A Câmara dos Deputados julga nesta sexta-feira o destino do deputado Daniel Silveira, preso por decisão do ministro Alexandre de Moraes, depois confirmada unanimemente pelo plenário do Supremo Tribunal Federal. Será uma excelente oportunidade para a Câmara, em respeito à Constituição, explicar ao País o que são as garantias conferidas aos detentores de mandato parlamentar.

Sejam quais forem os crimes atribuídos a um congressista, deve caber à Casa Legislativa à qual pertença decidir se um parlamentar em pleno exercício do mandato que lhe foi outorgado por sufrágio popular seja privado ou não de sua liberdade, por ordem do Poder Judiciário.

HARMONIA DOS PODERES – Se assim não se proceder, estaremos diante de uma lamentável inovação que abala significativamente a independência dos Poderes, magnificamente ensinada por Montesquieu e adotada pelas verdadeiras democracias.

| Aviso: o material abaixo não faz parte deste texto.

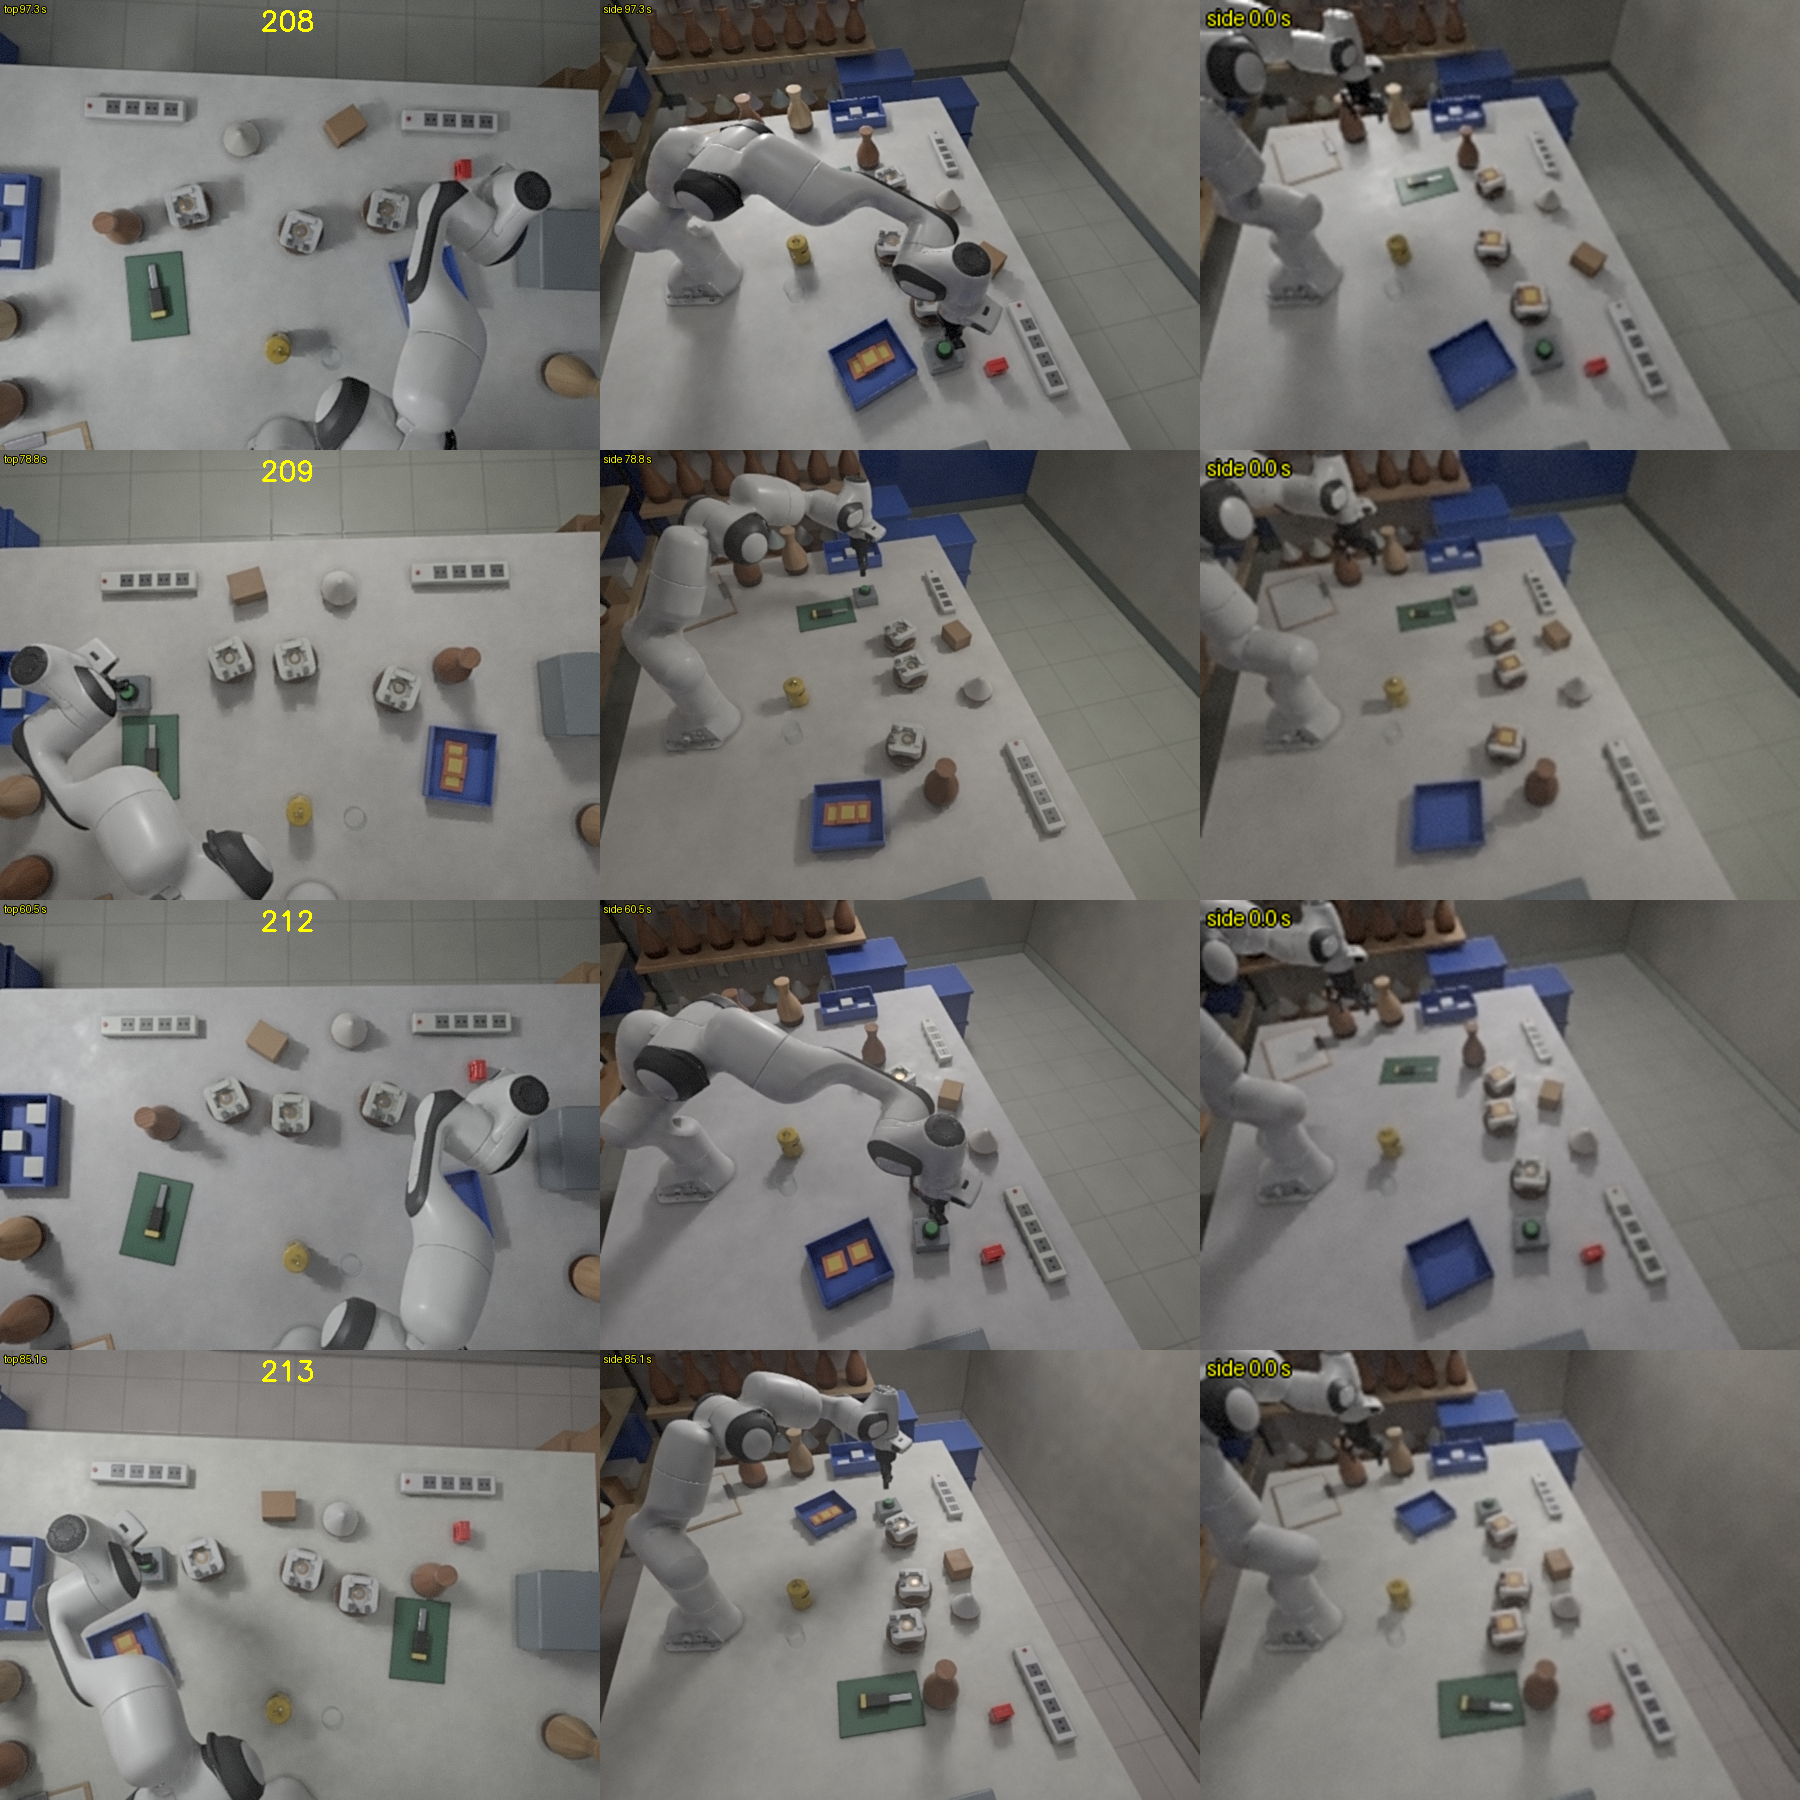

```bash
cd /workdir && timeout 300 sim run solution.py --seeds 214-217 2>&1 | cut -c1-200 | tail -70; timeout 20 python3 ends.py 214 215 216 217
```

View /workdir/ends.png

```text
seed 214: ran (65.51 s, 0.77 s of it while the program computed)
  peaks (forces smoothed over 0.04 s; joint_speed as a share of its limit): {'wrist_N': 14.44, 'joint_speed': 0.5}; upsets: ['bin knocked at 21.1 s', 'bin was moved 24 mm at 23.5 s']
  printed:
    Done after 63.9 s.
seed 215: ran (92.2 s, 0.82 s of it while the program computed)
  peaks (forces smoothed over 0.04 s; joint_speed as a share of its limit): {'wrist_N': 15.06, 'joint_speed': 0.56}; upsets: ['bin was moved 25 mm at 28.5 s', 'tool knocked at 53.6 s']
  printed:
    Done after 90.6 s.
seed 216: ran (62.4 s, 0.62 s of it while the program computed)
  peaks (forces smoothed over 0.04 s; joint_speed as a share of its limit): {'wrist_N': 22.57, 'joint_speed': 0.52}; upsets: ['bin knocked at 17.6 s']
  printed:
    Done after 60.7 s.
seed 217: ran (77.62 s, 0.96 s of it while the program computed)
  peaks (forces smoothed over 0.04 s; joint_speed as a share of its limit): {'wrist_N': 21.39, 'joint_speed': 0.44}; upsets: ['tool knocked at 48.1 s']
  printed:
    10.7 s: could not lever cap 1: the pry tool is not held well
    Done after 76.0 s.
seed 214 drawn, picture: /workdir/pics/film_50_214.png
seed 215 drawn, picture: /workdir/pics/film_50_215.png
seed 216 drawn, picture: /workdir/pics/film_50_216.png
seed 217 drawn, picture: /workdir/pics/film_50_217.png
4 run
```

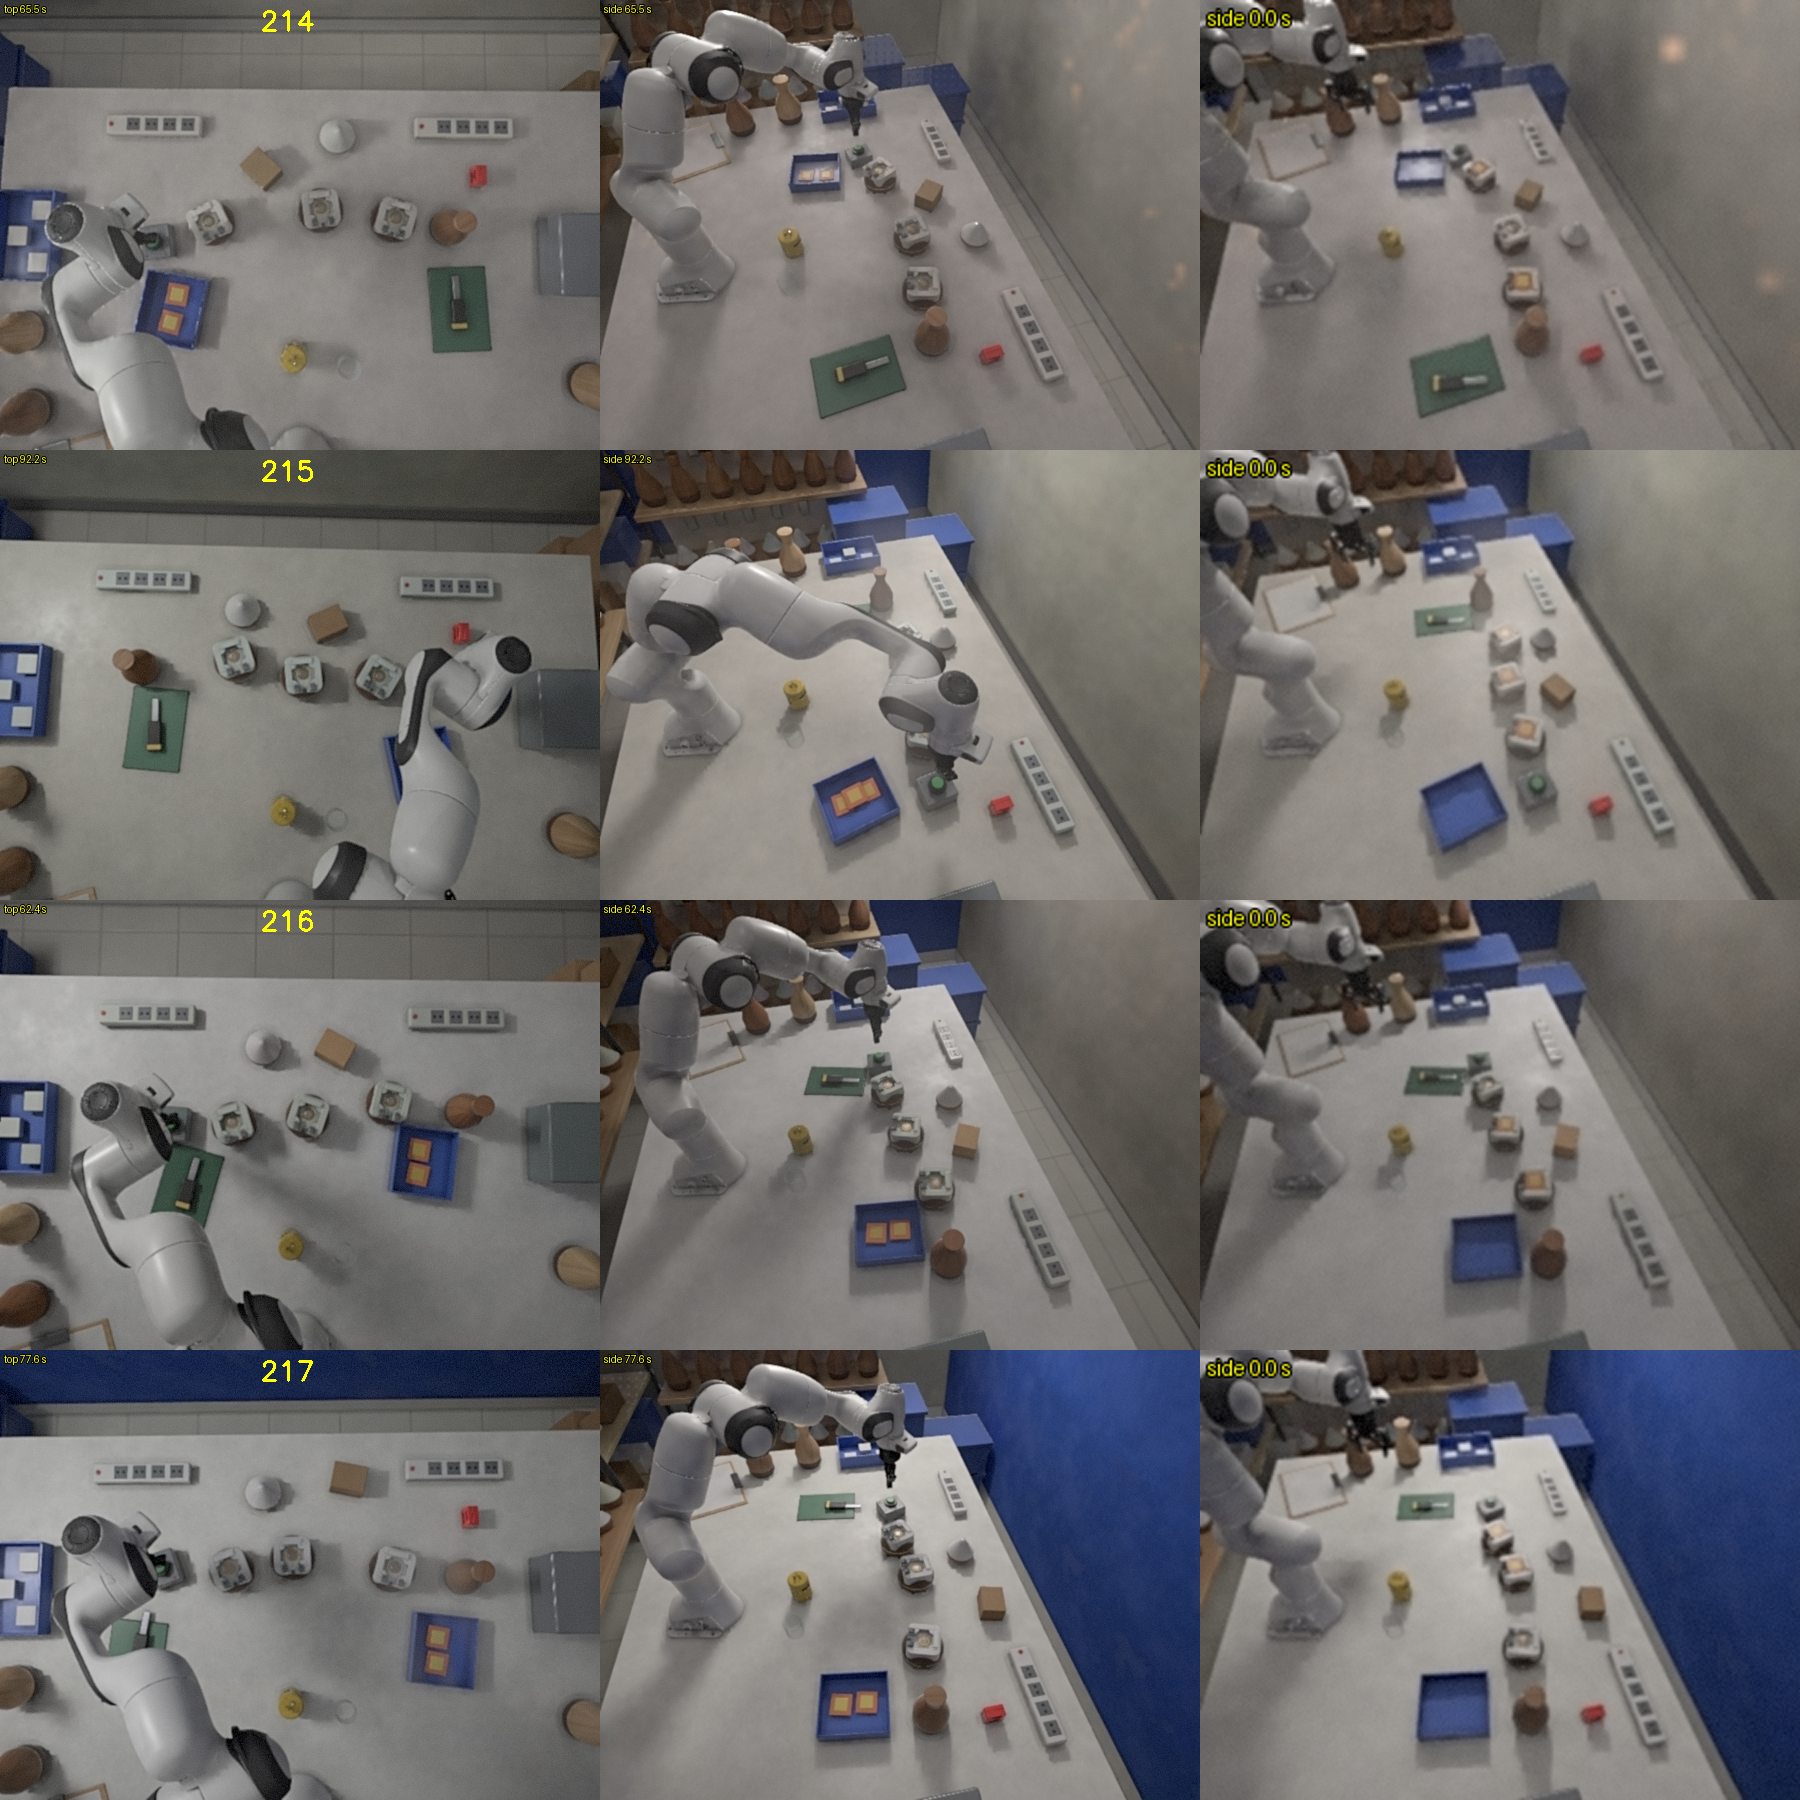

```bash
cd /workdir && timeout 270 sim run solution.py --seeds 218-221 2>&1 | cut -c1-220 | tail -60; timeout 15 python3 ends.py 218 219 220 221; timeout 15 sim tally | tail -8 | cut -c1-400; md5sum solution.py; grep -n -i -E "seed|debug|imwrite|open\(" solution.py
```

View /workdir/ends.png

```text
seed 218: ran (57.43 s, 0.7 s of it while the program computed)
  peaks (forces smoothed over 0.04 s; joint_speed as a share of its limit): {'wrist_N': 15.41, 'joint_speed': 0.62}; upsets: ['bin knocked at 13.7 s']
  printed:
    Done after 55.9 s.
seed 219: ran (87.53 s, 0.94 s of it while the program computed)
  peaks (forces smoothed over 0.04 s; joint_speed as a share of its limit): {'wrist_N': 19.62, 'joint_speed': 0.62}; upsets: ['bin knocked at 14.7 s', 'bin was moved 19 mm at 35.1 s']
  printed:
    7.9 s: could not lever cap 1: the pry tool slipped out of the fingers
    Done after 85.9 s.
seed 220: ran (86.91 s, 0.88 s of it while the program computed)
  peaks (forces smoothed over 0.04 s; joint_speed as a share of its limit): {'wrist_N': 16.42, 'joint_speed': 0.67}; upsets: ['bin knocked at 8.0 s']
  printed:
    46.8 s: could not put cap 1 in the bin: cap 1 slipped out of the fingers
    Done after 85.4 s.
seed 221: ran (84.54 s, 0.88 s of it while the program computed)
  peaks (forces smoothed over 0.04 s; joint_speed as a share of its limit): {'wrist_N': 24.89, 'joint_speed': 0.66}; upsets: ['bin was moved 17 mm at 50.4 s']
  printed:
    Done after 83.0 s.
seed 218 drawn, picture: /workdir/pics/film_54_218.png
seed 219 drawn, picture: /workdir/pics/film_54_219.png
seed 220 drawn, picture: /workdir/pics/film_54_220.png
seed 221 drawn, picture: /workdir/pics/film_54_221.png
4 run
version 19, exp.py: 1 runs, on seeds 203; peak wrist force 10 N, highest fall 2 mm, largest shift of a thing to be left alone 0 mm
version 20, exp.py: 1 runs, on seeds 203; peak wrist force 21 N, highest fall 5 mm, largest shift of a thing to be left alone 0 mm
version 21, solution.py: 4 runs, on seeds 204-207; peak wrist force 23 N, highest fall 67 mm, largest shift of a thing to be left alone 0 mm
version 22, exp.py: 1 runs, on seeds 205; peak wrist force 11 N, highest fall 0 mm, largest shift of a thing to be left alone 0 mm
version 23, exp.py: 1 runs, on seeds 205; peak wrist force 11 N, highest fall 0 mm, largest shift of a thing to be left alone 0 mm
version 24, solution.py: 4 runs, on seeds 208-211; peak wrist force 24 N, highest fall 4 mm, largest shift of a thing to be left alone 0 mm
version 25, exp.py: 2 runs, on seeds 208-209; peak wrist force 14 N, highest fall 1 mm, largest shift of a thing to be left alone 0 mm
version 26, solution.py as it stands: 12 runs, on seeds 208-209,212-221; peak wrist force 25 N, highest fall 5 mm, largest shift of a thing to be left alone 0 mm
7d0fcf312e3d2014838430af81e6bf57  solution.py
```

Mandato parlamentar não se adquire por meio de concurso público nem por livre nomeação, e não pode ter suas prerrogativas apreciadas impunemente. Por isso a Constituição enfatiza de modo claríssimo o respeito às garantias necessárias ao exercício dos mandatos parlamentares em toda a sua plenitude.

Na democracia, a atividade parlamentar é protegida por garantias que permitam assegurar a independência do livre e pleno exercício das funções e impedir que perseguições de qualquer natureza cerceiem os senadores e deputados federais, quando no exercício de suas atividades.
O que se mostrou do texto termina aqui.